Mixing in flows past confined microfluidic cylinders: Effects of pin and fluid interface offsetting

Abstract

Inserting obstacles such as cylindrical pins in a micromixer has the potential to significantly enhance scalar transport and improve species mixing between two co-flowing streams. However, it remains unclear how the mixing efficiency in confined microchannel flows is affected by the positioning of the fluid interface and the cylindrical pin with respect to the wall or to each other. The present work investigates the mixing induced by a single cylindrical pin placed at different gap distances from the wall of a Y-type micromixer. Two fluid interface positions are considered by mixing the fluid streams at different ratios; one located at the channel centreline and one shifted towards one of the walls. Micro particle image velocimetry (μPIV) is applied to investigate the velocity fields and streamline patterns for the different pin locations, and micro laser-induced fluorescence (μLIF) to acquire the instantaneous concentration fields and assess the mixing performance, utilising the intensity of segregation technique.
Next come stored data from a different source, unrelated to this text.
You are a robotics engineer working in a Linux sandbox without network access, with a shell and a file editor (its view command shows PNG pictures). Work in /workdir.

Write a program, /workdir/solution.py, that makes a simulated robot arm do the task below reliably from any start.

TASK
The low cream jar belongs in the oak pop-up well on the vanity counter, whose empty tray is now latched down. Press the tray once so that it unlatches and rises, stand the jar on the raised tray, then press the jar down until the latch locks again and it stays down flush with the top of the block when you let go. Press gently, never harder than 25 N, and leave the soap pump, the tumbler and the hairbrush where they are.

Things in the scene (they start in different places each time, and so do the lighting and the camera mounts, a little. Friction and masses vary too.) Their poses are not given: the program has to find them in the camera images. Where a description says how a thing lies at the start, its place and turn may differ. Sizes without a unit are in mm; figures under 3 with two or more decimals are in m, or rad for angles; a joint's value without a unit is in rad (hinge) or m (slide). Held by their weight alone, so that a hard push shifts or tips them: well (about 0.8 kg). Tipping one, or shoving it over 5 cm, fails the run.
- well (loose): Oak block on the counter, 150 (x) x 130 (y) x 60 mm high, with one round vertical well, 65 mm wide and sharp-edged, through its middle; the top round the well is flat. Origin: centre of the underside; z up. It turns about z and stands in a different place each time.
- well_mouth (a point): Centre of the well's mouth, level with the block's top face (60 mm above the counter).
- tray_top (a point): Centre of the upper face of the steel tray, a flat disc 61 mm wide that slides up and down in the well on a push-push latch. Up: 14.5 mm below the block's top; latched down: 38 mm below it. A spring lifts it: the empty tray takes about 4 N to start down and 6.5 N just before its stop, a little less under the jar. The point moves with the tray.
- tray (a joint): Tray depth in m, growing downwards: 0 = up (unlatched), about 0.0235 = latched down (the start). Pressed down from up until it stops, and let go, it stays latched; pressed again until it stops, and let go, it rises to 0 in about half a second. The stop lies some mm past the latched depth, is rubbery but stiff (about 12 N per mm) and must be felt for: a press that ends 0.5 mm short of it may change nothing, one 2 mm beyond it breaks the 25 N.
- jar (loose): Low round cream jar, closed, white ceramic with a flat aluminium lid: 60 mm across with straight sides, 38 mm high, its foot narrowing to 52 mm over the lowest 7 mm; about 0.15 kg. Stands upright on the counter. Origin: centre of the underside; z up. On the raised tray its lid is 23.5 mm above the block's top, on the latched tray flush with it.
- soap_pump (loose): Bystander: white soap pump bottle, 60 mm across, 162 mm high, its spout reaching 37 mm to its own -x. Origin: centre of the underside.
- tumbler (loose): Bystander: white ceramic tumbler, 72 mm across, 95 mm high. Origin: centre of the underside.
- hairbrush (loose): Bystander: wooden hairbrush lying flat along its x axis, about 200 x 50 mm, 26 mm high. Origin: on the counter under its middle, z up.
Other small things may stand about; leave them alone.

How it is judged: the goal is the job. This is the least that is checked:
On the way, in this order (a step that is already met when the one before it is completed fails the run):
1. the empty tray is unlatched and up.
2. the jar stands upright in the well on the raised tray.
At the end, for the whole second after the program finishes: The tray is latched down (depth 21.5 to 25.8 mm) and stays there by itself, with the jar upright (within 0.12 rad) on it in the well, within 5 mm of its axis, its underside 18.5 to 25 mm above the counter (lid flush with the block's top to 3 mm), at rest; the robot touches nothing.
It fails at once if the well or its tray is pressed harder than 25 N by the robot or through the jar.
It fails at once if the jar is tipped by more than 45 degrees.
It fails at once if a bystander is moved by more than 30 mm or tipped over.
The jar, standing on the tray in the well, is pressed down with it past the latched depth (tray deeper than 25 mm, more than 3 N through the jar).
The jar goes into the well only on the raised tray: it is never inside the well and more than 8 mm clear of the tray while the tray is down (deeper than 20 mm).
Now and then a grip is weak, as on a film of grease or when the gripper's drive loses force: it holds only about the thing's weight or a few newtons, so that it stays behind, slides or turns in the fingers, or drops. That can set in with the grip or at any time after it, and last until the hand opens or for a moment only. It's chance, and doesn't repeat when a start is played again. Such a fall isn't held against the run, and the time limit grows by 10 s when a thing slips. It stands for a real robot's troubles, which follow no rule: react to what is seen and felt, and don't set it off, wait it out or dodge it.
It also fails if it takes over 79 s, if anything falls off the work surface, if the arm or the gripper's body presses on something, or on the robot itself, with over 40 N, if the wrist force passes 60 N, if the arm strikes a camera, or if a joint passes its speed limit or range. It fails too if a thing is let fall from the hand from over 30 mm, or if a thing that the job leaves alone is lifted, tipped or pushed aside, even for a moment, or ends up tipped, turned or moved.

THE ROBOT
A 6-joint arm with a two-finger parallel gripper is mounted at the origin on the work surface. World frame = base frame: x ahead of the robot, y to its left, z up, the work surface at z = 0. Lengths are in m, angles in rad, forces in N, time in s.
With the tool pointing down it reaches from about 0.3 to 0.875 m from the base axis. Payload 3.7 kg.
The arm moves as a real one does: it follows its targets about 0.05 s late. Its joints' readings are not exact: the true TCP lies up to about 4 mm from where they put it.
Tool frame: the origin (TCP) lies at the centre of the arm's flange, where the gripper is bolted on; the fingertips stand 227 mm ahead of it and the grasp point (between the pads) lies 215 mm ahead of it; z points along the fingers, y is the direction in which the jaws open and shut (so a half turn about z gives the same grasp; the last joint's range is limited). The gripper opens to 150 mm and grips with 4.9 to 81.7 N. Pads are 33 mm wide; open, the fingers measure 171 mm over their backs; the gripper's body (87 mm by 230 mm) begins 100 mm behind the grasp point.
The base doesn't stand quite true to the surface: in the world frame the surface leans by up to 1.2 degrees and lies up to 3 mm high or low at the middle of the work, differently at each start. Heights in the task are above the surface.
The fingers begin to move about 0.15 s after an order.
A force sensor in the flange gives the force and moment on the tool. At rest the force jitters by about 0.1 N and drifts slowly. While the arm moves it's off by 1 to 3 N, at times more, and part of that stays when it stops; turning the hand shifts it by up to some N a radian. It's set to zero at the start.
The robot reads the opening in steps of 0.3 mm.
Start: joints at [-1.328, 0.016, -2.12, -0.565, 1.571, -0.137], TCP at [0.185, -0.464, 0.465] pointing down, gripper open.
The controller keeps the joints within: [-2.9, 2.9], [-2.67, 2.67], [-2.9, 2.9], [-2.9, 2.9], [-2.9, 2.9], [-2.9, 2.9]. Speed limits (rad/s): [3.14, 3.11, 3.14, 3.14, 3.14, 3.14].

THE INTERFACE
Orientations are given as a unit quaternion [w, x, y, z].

Prior to the onset of vortex-shedding and when the fluid interface coincides with the channel centreline, slightly offsetting the pin from the centreline is found to yield the best mixing performance compared to centreline or near wall pin locations. However, when vortex-shedding is present, a centreline pin location exhibits the best mixing performance. The present measurements indicate that single micropins can enhance mixing, even in the absence of vortex-shedding, and when vortex-shedding occurs, they are most efficient when the pin axis and fluid interface are aligned.